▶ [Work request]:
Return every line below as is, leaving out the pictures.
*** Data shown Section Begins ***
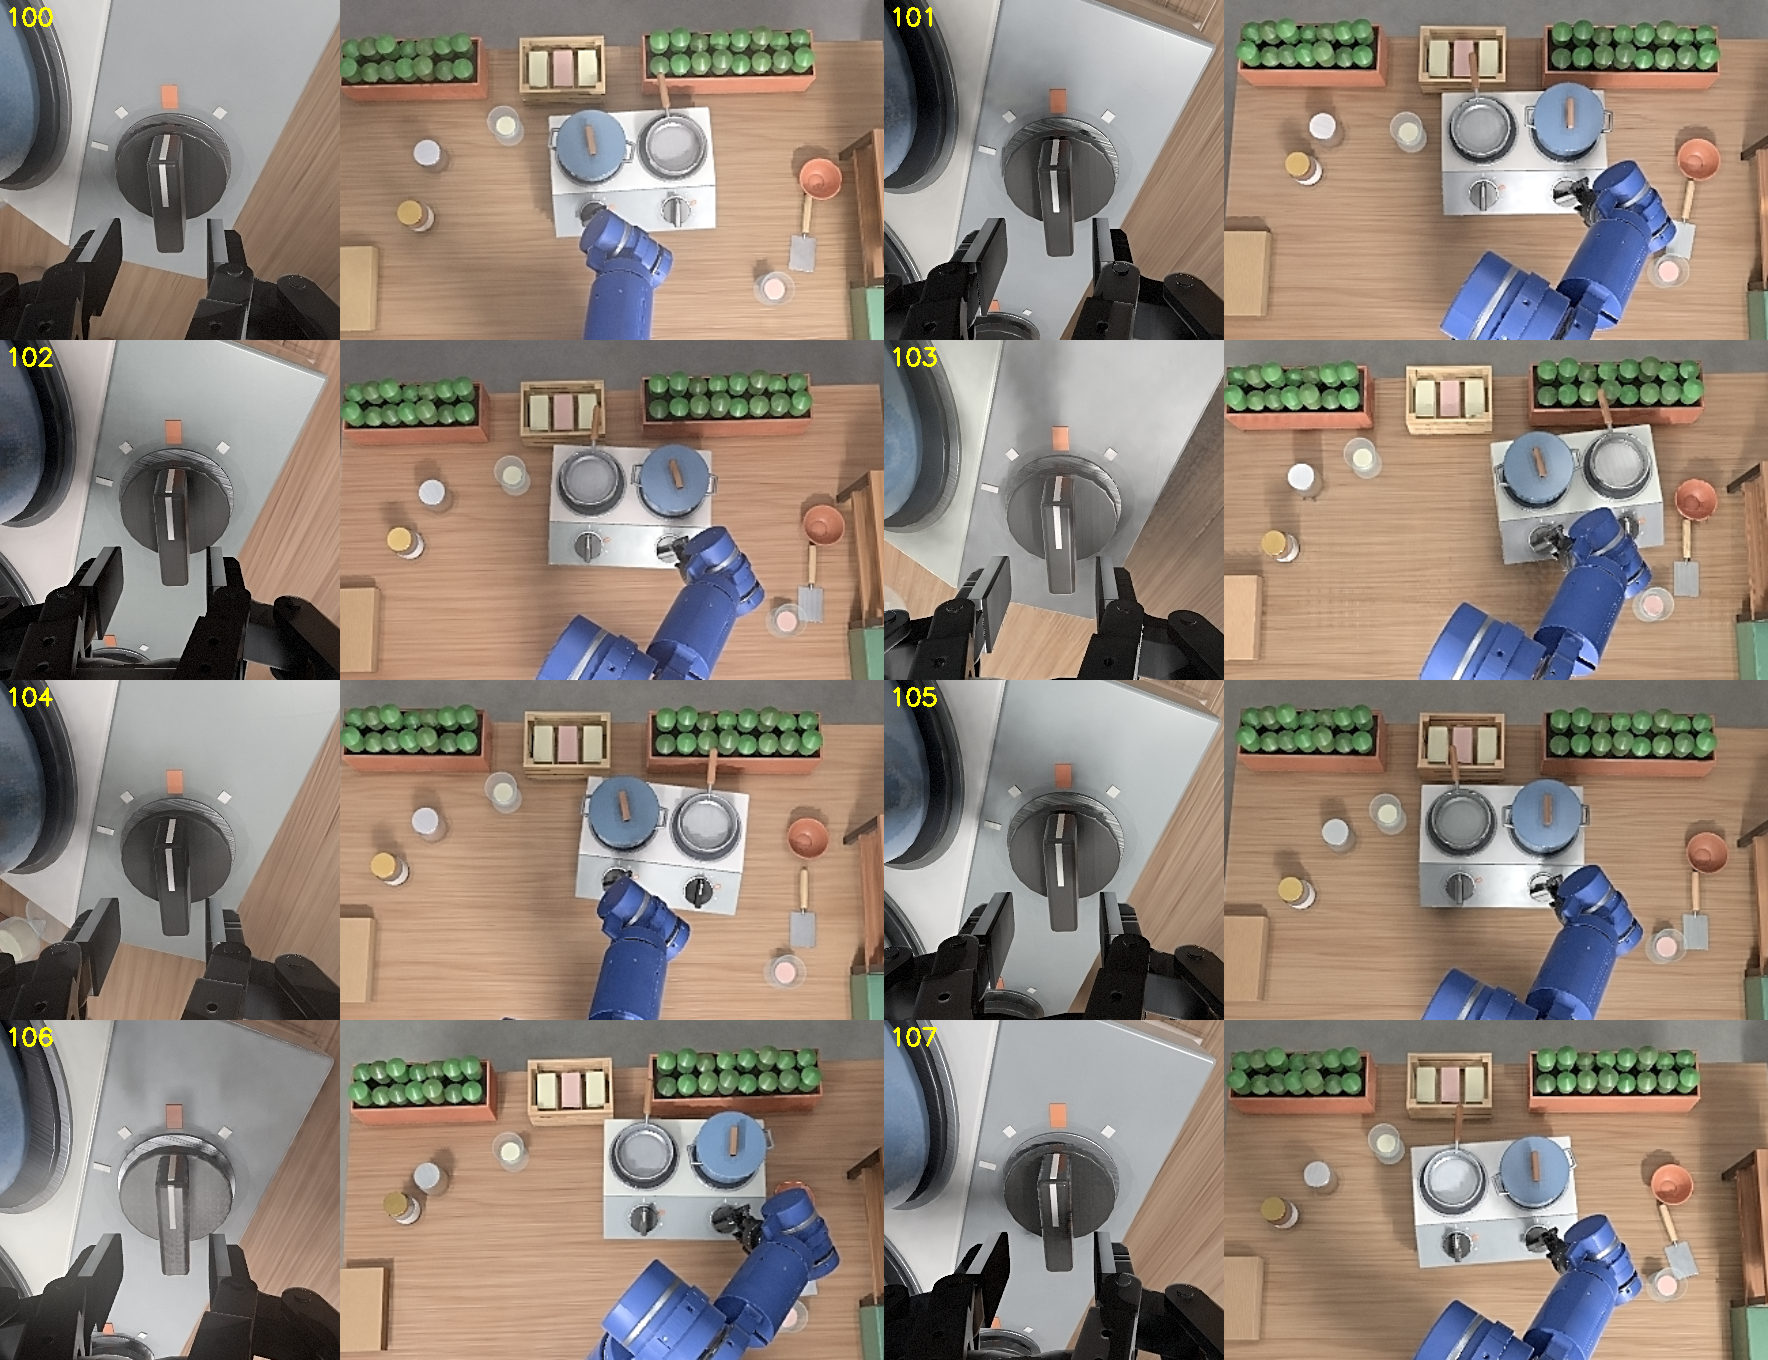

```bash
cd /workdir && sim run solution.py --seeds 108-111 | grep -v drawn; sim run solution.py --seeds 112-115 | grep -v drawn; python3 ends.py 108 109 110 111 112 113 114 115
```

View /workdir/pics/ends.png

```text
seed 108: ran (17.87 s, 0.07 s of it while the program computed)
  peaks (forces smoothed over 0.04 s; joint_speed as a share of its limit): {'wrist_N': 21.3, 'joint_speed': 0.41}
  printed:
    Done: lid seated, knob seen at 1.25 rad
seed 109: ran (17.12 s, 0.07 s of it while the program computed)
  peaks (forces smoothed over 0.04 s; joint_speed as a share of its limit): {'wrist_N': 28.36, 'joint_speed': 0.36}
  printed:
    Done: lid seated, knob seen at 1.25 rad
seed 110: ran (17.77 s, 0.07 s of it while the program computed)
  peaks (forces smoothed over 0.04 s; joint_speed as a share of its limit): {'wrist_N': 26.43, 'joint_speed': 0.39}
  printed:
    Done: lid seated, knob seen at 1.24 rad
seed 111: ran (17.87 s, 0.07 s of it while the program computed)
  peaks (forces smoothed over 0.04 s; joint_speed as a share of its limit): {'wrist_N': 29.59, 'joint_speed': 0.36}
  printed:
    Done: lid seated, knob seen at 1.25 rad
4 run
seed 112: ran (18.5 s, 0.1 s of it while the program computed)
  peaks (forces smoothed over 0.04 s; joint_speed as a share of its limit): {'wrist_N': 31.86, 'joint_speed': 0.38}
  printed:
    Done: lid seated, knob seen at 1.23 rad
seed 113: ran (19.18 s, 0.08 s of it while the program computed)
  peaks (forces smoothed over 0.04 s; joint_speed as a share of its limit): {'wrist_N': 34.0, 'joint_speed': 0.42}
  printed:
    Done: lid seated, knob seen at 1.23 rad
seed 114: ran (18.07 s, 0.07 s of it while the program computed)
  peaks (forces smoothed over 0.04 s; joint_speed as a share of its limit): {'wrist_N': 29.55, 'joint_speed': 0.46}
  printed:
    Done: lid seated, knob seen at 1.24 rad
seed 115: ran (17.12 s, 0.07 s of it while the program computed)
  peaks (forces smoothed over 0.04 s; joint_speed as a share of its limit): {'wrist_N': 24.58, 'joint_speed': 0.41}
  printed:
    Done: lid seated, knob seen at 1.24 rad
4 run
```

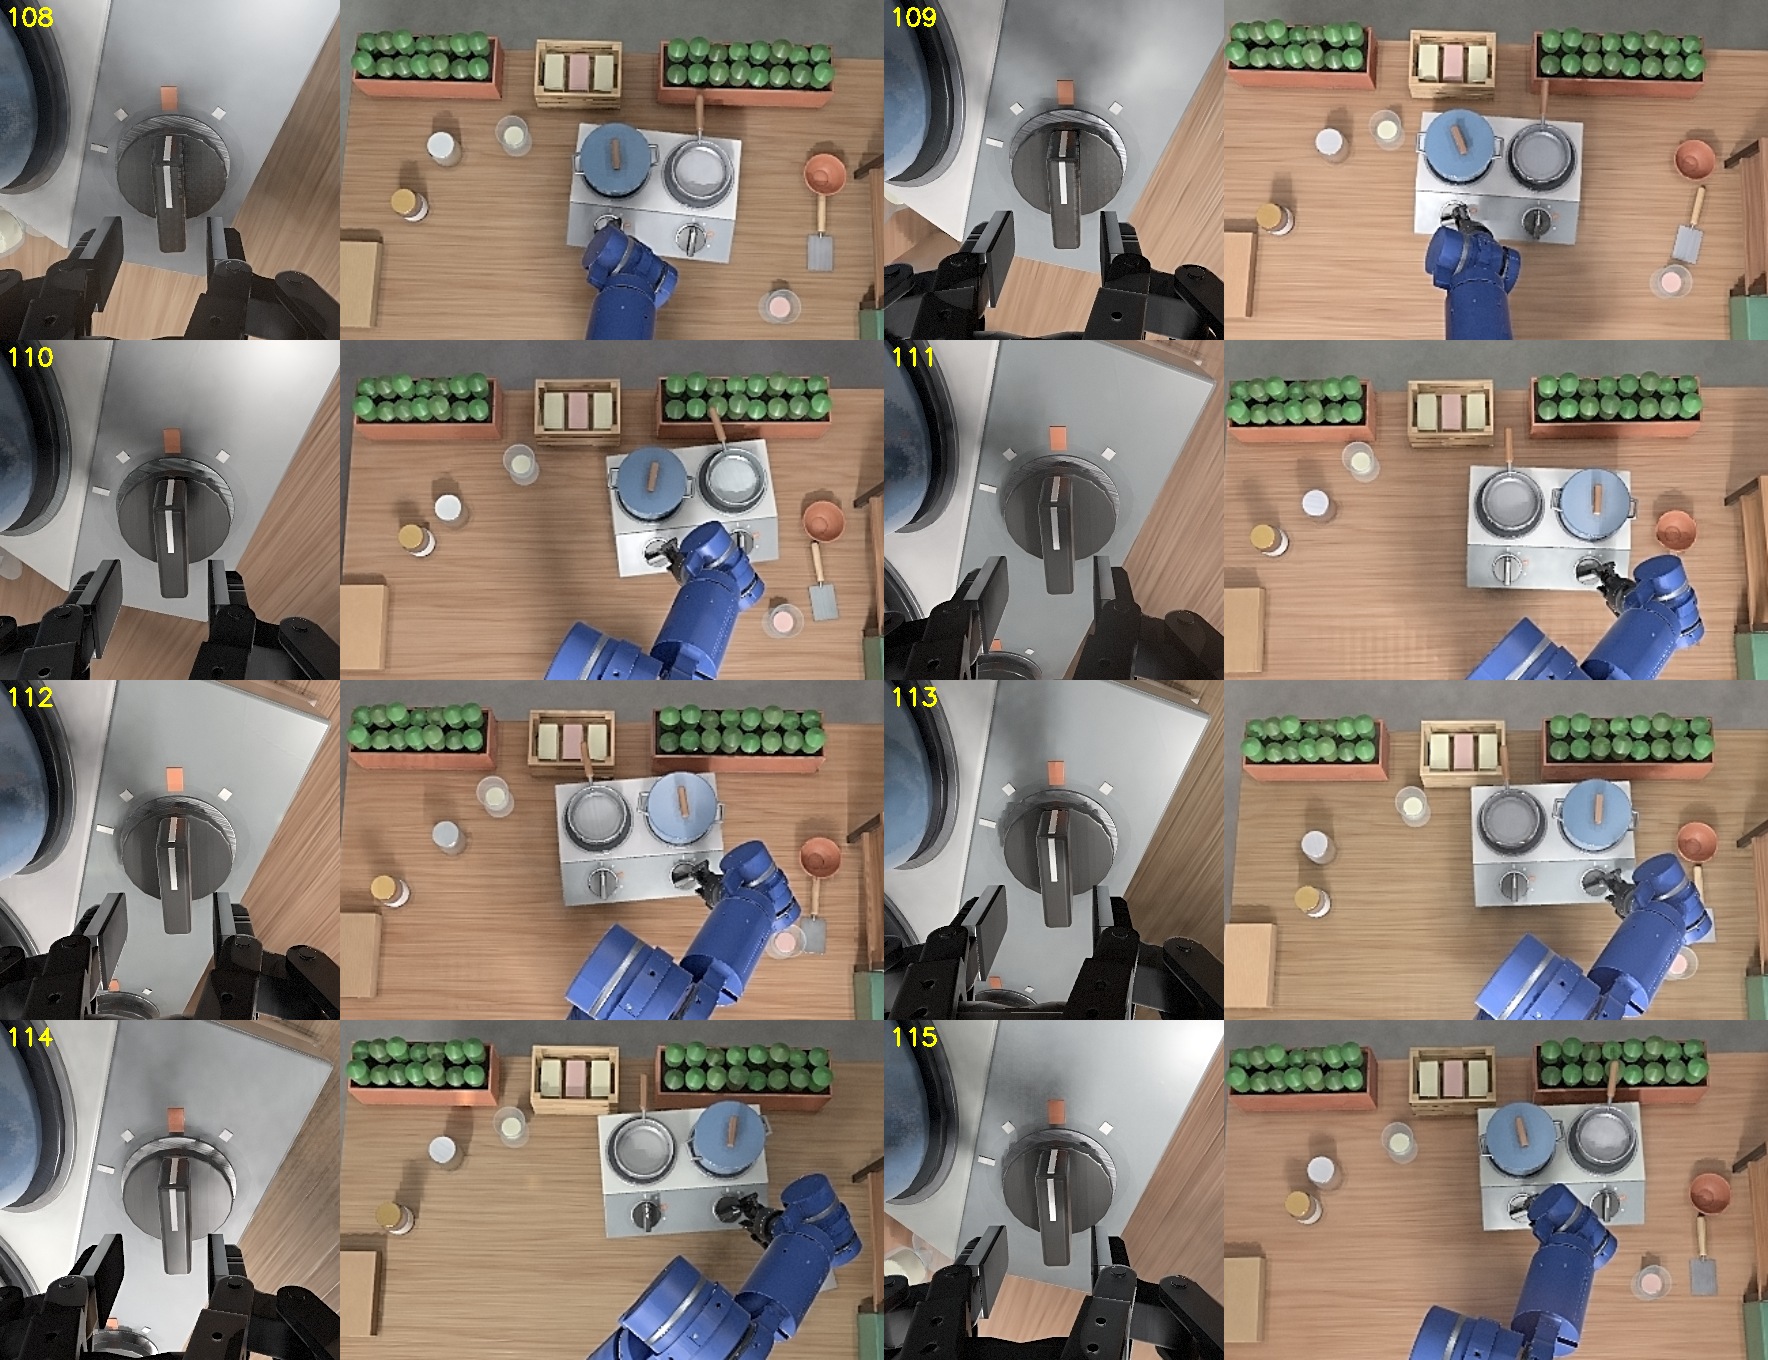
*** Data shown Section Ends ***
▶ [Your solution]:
```bash
cd /workdir && sim run solution.py --seeds 108-111 | grep -v drawn; sim run solution.py --seeds 112-115 | grep -v drawn; python3 ends.py 108 109 110 111 112 113 114 115
```

View /workdir/pics/ends.png

```text
seed 108: ran (17.87 s, 0.07 s of it while the program computed)
  peaks (forces smoothed over 0.04 s; joint_speed as a share of its limit): {'wrist_N': 21.3, 'joint_speed': 0.41}
  printed:
    Done: lid seated, knob seen at 1.25 rad
seed 109: ran (17.12 s, 0.07 s of it while the program computed)
  peaks (forces smoothed over 0.04 s; joint_speed as a share of its limit): {'wrist_N': 28.36, 'joint_speed': 0.36}
  printed:
    Done: lid seated, knob seen at 1.25 rad
seed 110: ran (17.77 s, 0.07 s of it while the program computed)
  peaks (forces smoothed over 0.04 s; joint_speed as a share of its limit): {'wrist_N': 26.43, 'joint_speed': 0.39}
  printed:
    Done: lid seated, knob seen at 1.24 rad
seed 111: ran (17.87 s, 0.07 s of it while the program computed)
  peaks (forces smoothed over 0.04 s; joint_speed as a share of its limit): {'wrist_N': 29.59, 'joint_speed': 0.36}
  printed:
    Done: lid seated, knob seen at 1.25 rad
4 run
seed 112: ran (18.5 s, 0.1 s of it while the program computed)
  peaks (forces smoothed over 0.04 s; joint_speed as a share of its limit): {'wrist_N': 31.86, 'joint_speed': 0.38}
  printed:
    Done: lid seated, knob seen at 1.23 rad
seed 113: ran (19.18 s, 0.08 s of it while the program computed)
  peaks (forces smoothed over 0.04 s; joint_speed as a share of its limit): {'wrist_N': 34.0, 'joint_speed': 0.42}
  printed:
    Done: lid seated, knob seen at 1.23 rad
seed 114: ran (18.07 s, 0.07 s of it while the program computed)
  peaks (forces smoothed over 0.04 s; joint_speed as a share of its limit): {'wrist_N': 29.55, 'joint_speed': 0.46}
  printed:
    Done: lid seated, knob seen at 1.24 rad
seed 115: ran (17.12 s, 0.07 s of it while the program computed)
  peaks (forces smoothed over 0.04 s; joint_speed as a share of its limit): {'wrist_N': 24.58, 'joint_speed': 0.41}
  printed:
    Done: lid seated, knob seen at 1.24 rad
4 run
```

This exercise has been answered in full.